跨入十三五时期,从国家战略的高度推进体育领域治理体系和治理能力现代化,业已成为当下乃至今后一个时期体育事业发展的首要任务[1-2]。这一任务对我国农村体育治理改革提出了新要求,明确了新方向,开启了我国农村体育治理的新篇章[3]。然而,在我国体育治理中,尤其是农村体育治理方面的改革尝试因为没有上升为国家制度而被中止,或者仅在小范围内试验。因此,在国家治理现代化的进程中,探究地方政府农村体育治理方式的新路径,不失为加快推进地方政府农村体育治理现代化改革的明智之举。

1 国家治理现代化进程中地方政府转变农村体育治理方式的必然性

农村体育治理是国家治理体系中不可分割的一部分。国家治理现代化作为一种全新的政治理念,其核心内涵囊括了如下六大要素:制度化和规范化;民主化;法治化;效率化;多元化;协调性。以国家治理现代化理念引领农村体育治理,正是顺应了这一历史进步的潮流。

1.1 制度化和规范化是地方政府转变农村体育治理方式的历史应然

制度化和规范化要求地方政府在农村体育治理中有完善的制度安排和规范的公共秩序。地方政府在维系农村体育治理的诸多要素中,农村体育制度和农村体育规范体系是基础和前提,然而,以往我国地方政府农村体育治理是分散的、非系统的,缺乏制度化、规范化安排,而且在治理方式上也表现出行政化和强制性的特征。在国家治理现代化进程中,地方政府农村体育治理方式要实现现代化,就必须打破传统治理习惯,建立健全农村体育制度和农村体育规范体系,打破人治思维模式,逐步制度化、规范化。

1.2 民主化是地方政府转变农村体育治理方式的根基所在

民主化要求地方政府体育公共治理和制度安排都必须保障主权在民或人民当家做主,所有体育公共政策要从根本上体现人民的意志和人民的主体地位[4]。

然而,长期以来,在我国政府主导型体育管理体制的束缚下,我国农村体育治理难以摆脱行政化倾向,加之一些乡、镇人民政府、社区居委会、农村村委会等基层组织对农民体育利益的表达机制建立不够重视,忽视了农民对农村体育发展的心声,造成农民体育需求无法得到满足。民主化是现代化治理体系中的核心要素,地方政府的农村体育治理必须保障主权在民或人民当家作主,一切农村体育政策要从根本上彰显人民的意志和人民的主体地位。

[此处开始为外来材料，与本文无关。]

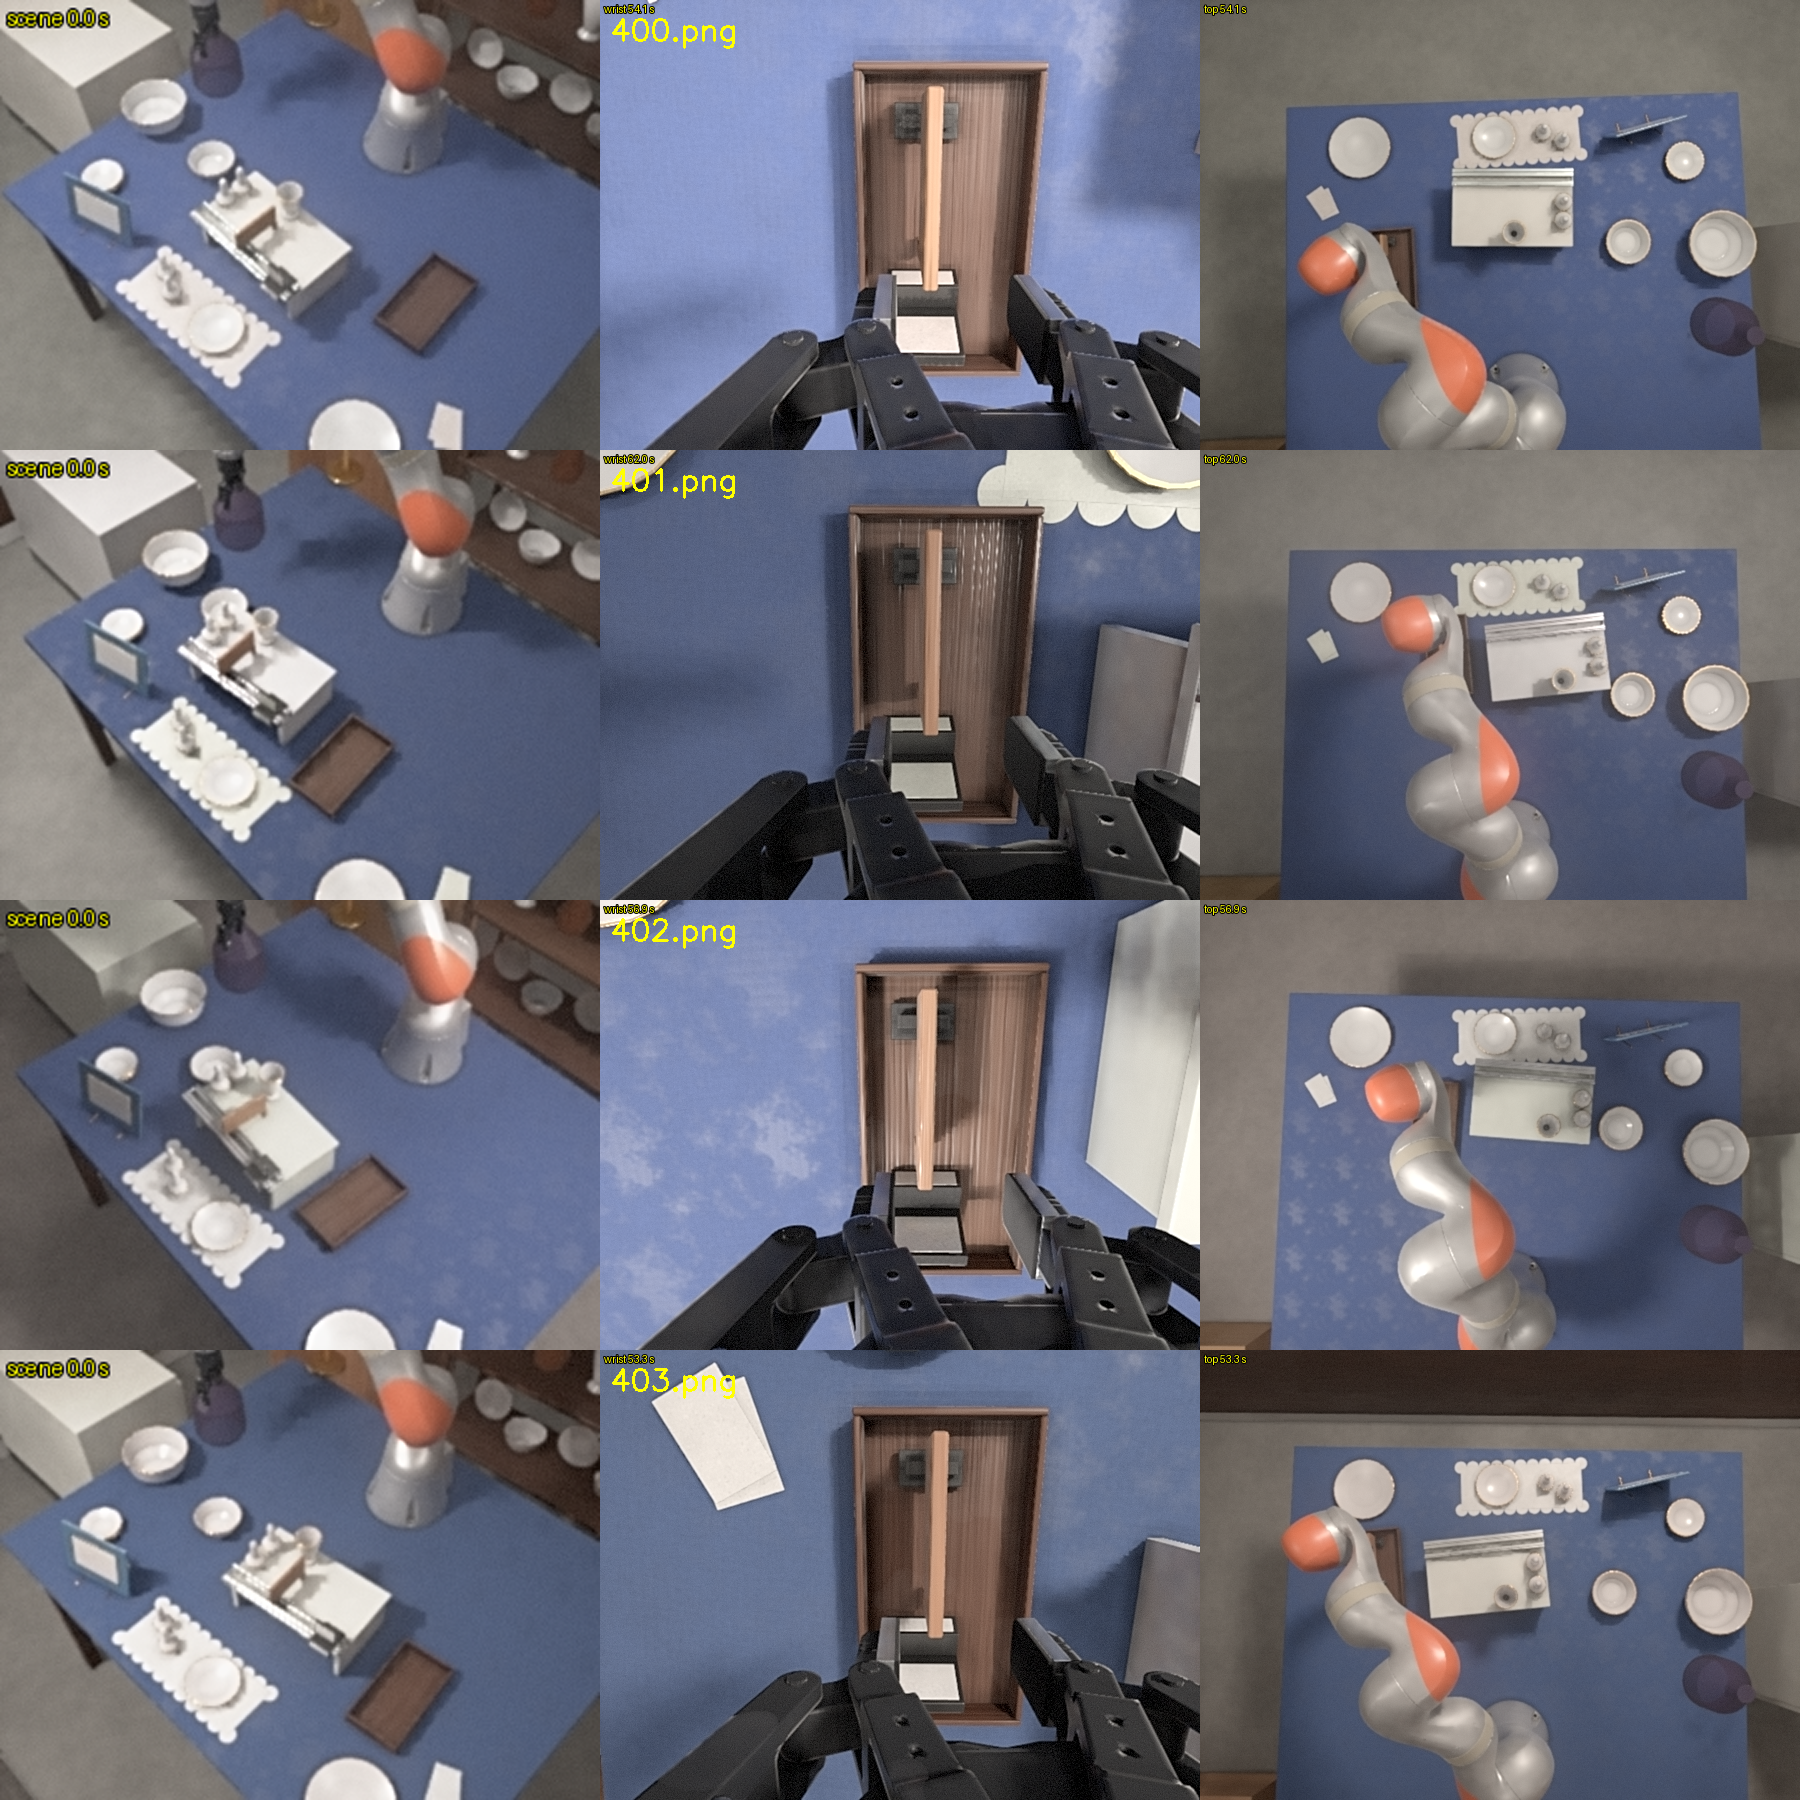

1.3 法治化是地方政府转变农村体育治理方式的制度保障

法治化要求宪法和法律成为体育治理最高权威,任何人在法律面前享有平等权益,不允许任何体育组织和个人有超越法律的权力。

改革开放以来,我国初步建立了以体育法为统领,以《公共文化体育设施条例》、《全民健身条例》、《学校体育工作条例》等体育行政法规为支撑,以国务院及相关部委制定的各种体育规章、规范性文件等为基础的体育法律法规体系。然而,我国农村体育法治总体仍处于十分滞后的状态,具体表现为有关农村体育领域的法律缺乏相应的规定或尚待修善、地方政府在农村体育治理中缺乏法治思维、农民体育法律意识淡薄等。法律是治国之重器,良法是善治之前提[5]。因此,地方政府要治理好农村体育就必须充分利用法律武器,积极维护好农民的体育合法权益。在农村体育治理中必须充分尊重宪法和体育法律法规的权威,善于以法治思维和法律制度来治理农村体育,真正做到“依法治体”。

1.4 效率化是地方政府转变农村体育治理方式的根本前提

效率化要求农村体育治理体系应当维护农村社会秩序和社会和谐,有利于提高体育效率和经济效益。

我国地方政府行政管理层次繁多,机构设置臃肿,与农村体育发展直接相关的就有县体育局、乡镇文化站、规划部门、财政部门等,因而他们在农村体育治理中人浮于事、职责不清、相互推诿,运转不灵,反应迟钝的现象时有发生。这必然会影响农村体育的良性发展。现代化国家治理体系是一种高效率的治理体系。地方政府在农村体育治理中理应讲究行政效率,增加具有体育管理经验和经历的人员编制,加大农村体育骨干的培训力度,简化基层体育组织或社团的审批程序,利用信息化、网络化科技,搭建农村基层的县、乡镇、村级体育管理网络信息平台,实现地方政府在农村体育治理的效率最大化。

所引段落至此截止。